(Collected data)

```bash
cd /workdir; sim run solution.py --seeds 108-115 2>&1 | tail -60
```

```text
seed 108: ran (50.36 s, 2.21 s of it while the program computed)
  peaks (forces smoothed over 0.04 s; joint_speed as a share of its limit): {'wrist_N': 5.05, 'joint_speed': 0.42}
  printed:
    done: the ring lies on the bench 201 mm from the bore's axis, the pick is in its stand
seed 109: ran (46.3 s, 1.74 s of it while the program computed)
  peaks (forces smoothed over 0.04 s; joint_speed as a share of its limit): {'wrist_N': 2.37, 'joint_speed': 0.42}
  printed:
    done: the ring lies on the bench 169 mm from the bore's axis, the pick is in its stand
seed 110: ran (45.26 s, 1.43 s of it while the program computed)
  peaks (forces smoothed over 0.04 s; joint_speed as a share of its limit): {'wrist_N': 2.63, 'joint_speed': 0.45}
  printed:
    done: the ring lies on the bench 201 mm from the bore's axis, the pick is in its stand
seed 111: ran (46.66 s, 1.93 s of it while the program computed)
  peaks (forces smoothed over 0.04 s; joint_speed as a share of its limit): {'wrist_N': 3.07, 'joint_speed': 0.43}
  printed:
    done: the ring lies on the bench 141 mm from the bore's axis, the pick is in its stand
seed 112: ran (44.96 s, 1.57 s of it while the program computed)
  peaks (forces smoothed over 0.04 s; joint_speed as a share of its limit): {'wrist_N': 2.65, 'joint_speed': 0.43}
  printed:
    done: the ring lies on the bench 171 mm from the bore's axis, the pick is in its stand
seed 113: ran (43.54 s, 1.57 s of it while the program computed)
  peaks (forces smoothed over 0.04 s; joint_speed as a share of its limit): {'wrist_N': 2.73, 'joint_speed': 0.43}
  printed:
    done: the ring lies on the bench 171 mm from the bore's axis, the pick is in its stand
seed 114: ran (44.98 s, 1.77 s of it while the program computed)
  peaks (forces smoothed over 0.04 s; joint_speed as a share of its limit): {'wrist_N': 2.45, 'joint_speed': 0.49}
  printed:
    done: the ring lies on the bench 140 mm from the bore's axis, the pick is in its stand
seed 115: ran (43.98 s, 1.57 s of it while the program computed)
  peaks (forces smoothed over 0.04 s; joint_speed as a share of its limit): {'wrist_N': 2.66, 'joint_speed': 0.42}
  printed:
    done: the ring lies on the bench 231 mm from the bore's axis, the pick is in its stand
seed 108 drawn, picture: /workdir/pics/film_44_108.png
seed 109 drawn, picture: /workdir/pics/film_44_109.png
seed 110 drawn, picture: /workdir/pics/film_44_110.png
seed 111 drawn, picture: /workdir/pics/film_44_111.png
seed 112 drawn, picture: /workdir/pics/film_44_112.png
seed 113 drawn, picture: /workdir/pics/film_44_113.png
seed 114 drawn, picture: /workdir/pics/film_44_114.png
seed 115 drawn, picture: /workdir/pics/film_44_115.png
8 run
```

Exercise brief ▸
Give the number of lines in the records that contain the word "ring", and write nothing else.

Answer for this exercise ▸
8